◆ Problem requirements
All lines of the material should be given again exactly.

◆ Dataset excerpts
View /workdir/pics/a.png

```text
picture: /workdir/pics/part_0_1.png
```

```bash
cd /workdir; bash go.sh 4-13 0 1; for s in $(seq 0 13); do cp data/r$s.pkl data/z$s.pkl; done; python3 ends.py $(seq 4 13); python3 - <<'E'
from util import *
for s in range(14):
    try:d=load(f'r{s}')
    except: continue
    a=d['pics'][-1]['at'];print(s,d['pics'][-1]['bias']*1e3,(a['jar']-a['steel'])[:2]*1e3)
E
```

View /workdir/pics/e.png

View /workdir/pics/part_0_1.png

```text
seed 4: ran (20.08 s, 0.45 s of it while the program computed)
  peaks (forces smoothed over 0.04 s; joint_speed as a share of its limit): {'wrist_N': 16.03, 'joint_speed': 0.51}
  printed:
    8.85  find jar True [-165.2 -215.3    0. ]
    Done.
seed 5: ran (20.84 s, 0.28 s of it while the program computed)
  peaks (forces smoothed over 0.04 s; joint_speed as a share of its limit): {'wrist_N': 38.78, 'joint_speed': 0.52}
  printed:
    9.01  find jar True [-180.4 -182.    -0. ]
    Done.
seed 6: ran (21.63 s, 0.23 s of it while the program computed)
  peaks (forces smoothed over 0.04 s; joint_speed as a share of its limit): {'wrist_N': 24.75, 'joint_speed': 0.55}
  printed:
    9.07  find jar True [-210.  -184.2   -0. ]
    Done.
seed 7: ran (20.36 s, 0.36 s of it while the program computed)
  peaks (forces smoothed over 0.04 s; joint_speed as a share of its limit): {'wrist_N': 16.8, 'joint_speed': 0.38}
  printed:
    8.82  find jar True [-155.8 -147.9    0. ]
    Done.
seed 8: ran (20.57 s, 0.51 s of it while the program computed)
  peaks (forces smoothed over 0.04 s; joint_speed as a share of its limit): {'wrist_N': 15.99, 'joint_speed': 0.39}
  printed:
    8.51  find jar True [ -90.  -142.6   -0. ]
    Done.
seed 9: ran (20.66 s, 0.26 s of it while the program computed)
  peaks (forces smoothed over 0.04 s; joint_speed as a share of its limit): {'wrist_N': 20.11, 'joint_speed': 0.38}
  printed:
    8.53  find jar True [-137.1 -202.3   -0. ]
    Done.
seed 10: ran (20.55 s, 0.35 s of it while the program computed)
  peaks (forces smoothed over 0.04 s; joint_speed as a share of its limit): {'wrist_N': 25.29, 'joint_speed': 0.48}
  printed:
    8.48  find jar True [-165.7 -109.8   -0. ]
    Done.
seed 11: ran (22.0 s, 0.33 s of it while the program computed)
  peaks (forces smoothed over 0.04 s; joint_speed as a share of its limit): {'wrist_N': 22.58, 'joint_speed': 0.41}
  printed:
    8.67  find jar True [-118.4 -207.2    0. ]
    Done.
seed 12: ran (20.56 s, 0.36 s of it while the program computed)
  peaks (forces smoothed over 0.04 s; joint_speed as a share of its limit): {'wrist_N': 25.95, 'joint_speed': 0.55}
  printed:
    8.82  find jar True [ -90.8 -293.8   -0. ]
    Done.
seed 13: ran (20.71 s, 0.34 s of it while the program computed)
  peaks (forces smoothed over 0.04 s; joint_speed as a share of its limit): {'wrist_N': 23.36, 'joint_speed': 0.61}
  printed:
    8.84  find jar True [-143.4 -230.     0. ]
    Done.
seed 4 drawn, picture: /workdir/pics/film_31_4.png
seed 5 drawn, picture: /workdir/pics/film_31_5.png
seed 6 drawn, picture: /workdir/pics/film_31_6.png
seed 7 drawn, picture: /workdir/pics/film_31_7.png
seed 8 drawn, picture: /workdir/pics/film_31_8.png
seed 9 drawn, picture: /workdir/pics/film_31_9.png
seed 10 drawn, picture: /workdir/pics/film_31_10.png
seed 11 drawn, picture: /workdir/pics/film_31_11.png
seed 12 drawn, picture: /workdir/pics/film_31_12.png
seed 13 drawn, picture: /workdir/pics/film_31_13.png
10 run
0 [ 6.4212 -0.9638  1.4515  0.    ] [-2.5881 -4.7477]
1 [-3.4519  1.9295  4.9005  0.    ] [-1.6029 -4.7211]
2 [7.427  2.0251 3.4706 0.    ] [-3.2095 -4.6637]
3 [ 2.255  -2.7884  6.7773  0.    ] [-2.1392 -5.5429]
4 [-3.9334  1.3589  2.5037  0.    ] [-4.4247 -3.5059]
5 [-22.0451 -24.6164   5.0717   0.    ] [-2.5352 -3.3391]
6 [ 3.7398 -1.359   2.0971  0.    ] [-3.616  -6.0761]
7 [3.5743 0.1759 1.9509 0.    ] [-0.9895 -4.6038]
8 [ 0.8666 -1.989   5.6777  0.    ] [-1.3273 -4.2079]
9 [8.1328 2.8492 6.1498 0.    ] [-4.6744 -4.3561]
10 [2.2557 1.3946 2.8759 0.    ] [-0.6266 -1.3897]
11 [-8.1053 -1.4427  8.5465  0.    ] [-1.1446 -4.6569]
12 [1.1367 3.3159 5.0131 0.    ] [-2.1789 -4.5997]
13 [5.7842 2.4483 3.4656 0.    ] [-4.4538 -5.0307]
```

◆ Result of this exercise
View /workdir/pics/a.png

```text
picture: /workdir/pics/part_0_1.png
```

```bash
cd /workdir; bash go.sh 4-13 0 1; for s in $(seq 0 13); do cp data/r$s.pkl data/z$s.pkl; done; python3 ends.py $(seq 4 13); python3 - <<'E'
from util import *
for s in range(14):
    try:d=load(f'r{s}')
    except: continue
    a=d['pics'][-1]['at'];print(s,d['pics'][-1]['bias']*1e3,(a['jar']-a['steel'])[:2]*1e3)
E
```

View /workdir/pics/e.png

View /workdir/pics/part_0_1.png

```text
seed 4: ran (20.08 s, 0.45 s of it while the program computed)
  peaks (forces smoothed over 0.04 s; joint_speed as a share of its limit): {'wrist_N': 16.03, 'joint_speed': 0.51}
  printed:
    8.85  find jar True [-165.2 -215.3    0. ]
    Done.
seed 5: ran (20.84 s, 0.28 s of it while the program computed)
  peaks (forces smoothed over 0.04 s; joint_speed as a share of its limit): {'wrist_N': 38.78, 'joint_speed': 0.52}
  printed:
    9.01  find jar True [-180.4 -182.    -0. ]
    Done.
seed 6: ran (21.63 s, 0.23 s of it while the program computed)
  peaks (forces smoothed over 0.04 s; joint_speed as a share of its limit): {'wrist_N': 24.75, 'joint_speed': 0.55}
  printed:
    9.07  find jar True [-210.  -184.2   -0. ]
    Done.
seed 7: ran (20.36 s, 0.36 s of it while the program computed)
  peaks (forces smoothed over 0.04 s; joint_speed as a share of its limit): {'wrist_N': 16.8, 'joint_speed': 0.38}
  printed:
    8.82  find jar True [-155.8 -147.9    0. ]
    Done.
seed 8: ran (20.57 s, 0.51 s of it while the program computed)
  peaks (forces smoothed over 0.04 s; joint_speed as a share of its limit): {'wrist_N': 15.99, 'joint_speed': 0.39}
  printed:
    8.51  find jar True [ -90.  -142.6   -0. ]
    Done.
seed 9: ran (20.66 s, 0.26 s of it while the program computed)
  peaks (forces smoothed over 0.04 s; joint_speed as a share of its limit): {'wrist_N': 20.11, 'joint_speed': 0.38}
  printed:
    8.53  find jar True [-137.1 -202.3   -0. ]
    Done.
seed 10: ran (20.55 s, 0.35 s of it while the program computed)
  peaks (forces smoothed over 0.04 s; joint_speed as a share of its limit): {'wrist_N': 25.29, 'joint_speed': 0.48}
  printed:
    8.48  find jar True [-165.7 -109.8   -0. ]
    Done.
seed 11: ran (22.0 s, 0.33 s of it while the program computed)
  peaks (forces smoothed over 0.04 s; joint_speed as a share of its limit): {'wrist_N': 22.58, 'joint_speed': 0.41}
  printed:
    8.67  find jar True [-118.4 -207.2    0. ]
    Done.
seed 12: ran (20.56 s, 0.36 s of it while the program computed)
  peaks (forces smoothed over 0.04 s; joint_speed as a share of its limit): {'wrist_N': 25.95, 'joint_speed': 0.55}
  printed:
    8.82  find jar True [ -90.8 -293.8   -0. ]
    Done.
seed 13: ran (20.71 s, 0.34 s of it while the program computed)
  peaks (forces smoothed over 0.04 s; joint_speed as a share of its limit): {'wrist_N': 23.36, 'joint_speed': 0.61}
  printed:
    8.84  find jar True [-143.4 -230.     0. ]
    Done.
seed 4 drawn, picture: /workdir/pics/film_31_4.png
seed 5 drawn, picture: /workdir/pics/film_31_5.png
seed 6 drawn, picture: /workdir/pics/film_31_6.png
seed 7 drawn, picture: /workdir/pics/film_31_7.png
seed 8 drawn, picture: /workdir/pics/film_31_8.png
seed 9 drawn, picture: /workdir/pics/film_31_9.png
seed 10 drawn, picture: /workdir/pics/film_31_10.png
seed 11 drawn, picture: /workdir/pics/film_31_11.png
seed 12 drawn, picture: /workdir/pics/film_31_12.png
seed 13 drawn, picture: /workdir/pics/film_31_13.png
10 run
0 [ 6.4212 -0.9638  1.4515  0.    ] [-2.5881 -4.7477]
1 [-3.4519  1.9295  4.9005  0.    ] [-1.6029 -4.7211]
2 [7.427  2.0251 3.4706 0.    ] [-3.2095 -4.6637]
3 [ 2.255  -2.7884  6.7773  0.    ] [-2.1392 -5.5429]
4 [-3.9334  1.3589  2.5037  0.    ] [-4.4247 -3.5059]
5 [-22.0451 -24.6164   5.0717   0.    ] [-2.5352 -3.3391]
6 [ 3.7398 -1.359   2.0971  0.    ] [-3.616  -6.0761]
7 [3.5743 0.1759 1.9509 0.    ] [-0.9895 -4.6038]
8 [ 0.8666 -1.989   5.6777  0.    ] [-1.3273 -4.2079]
9 [8.1328 2.8492 6.1498 0.    ] [-4.6744 -4.3561]
10 [2.2557 1.3946 2.8759 0.    ] [-0.6266 -1.3897]
11 [-8.1053 -1.4427  8.5465  0.    ] [-1.1446 -4.6569]
12 [1.1367 3.3159 5.0131 0.    ] [-2.1789 -4.5997]
13 [5.7842 2.4483 3.4656 0.    ] [-4.4538 -5.0307]
```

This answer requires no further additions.